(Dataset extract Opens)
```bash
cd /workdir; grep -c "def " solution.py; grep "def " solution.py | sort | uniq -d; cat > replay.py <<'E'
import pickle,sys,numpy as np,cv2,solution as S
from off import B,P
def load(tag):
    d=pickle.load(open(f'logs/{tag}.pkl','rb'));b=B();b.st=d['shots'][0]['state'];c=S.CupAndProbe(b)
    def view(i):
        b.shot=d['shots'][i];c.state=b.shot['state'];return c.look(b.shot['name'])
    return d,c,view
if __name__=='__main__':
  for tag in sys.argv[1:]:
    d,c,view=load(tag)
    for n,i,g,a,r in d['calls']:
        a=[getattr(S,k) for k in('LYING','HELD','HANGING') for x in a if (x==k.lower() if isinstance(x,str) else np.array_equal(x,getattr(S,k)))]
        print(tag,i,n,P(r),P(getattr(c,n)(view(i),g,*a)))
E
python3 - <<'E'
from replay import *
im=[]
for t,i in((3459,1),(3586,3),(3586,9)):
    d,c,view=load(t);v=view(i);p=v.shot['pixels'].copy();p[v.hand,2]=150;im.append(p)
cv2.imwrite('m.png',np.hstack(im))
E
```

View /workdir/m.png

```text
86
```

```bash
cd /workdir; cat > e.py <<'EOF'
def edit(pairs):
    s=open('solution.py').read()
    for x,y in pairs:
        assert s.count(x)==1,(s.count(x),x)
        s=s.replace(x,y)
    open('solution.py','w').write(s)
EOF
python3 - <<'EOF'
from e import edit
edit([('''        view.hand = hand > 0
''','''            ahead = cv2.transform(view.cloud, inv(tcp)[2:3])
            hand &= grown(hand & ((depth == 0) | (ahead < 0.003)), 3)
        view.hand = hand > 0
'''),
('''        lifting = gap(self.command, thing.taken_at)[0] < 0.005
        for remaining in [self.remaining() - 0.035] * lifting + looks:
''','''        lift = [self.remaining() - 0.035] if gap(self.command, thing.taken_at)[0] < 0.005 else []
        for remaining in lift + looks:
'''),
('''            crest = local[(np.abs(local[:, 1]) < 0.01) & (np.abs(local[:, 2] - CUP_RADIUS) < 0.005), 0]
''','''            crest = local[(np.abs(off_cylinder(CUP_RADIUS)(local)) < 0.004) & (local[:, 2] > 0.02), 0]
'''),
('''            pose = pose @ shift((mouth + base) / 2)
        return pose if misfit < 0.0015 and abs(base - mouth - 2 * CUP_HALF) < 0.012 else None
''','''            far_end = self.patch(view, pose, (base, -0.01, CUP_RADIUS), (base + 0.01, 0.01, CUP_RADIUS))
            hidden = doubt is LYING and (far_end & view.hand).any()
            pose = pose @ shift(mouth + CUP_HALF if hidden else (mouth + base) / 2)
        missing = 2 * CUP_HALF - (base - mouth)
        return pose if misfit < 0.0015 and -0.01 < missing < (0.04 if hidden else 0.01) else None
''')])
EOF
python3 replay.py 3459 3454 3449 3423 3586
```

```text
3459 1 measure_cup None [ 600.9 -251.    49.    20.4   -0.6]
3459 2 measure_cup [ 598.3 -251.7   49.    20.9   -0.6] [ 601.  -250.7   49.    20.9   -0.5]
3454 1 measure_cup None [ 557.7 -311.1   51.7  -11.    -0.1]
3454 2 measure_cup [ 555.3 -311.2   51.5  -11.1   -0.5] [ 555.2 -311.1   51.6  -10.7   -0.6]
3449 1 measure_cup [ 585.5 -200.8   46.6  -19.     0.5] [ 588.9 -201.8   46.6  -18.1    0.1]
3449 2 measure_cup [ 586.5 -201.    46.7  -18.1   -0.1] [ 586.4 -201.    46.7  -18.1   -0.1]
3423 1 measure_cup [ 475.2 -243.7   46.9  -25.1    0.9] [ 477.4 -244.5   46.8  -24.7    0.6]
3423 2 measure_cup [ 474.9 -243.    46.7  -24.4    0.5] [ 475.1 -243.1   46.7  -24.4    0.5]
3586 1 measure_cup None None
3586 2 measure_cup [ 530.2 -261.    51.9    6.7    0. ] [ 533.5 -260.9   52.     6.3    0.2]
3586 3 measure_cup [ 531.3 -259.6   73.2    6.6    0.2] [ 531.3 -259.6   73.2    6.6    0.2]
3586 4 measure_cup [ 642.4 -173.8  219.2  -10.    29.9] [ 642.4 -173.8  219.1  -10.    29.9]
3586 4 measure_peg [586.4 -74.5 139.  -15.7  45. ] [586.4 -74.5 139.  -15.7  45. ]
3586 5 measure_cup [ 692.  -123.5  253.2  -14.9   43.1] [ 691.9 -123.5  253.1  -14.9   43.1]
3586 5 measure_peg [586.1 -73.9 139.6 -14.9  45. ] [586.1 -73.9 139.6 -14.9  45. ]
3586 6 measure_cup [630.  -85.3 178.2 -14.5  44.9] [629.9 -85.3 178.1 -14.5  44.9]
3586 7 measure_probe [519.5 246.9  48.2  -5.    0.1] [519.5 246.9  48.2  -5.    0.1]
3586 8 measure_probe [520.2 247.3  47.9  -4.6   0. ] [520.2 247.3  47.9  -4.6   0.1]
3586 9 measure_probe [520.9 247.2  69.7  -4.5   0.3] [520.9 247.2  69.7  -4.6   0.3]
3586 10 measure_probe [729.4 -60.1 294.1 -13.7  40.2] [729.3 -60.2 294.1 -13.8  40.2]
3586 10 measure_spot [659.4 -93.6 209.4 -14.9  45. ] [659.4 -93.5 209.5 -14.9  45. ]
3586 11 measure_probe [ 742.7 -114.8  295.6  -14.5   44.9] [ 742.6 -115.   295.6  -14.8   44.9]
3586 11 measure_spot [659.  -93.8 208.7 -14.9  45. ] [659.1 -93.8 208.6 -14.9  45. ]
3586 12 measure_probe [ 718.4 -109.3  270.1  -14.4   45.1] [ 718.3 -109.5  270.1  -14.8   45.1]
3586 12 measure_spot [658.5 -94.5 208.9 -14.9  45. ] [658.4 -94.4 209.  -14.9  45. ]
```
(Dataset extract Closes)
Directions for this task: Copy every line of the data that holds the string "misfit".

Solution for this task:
        return pose if misfit < 0.0015 and abs(base - mouth - 2 * CUP_HALF) < 0.012 else None
        return pose if misfit < 0.0015 and -0.01 < missing < (0.04 if hidden else 0.01) else None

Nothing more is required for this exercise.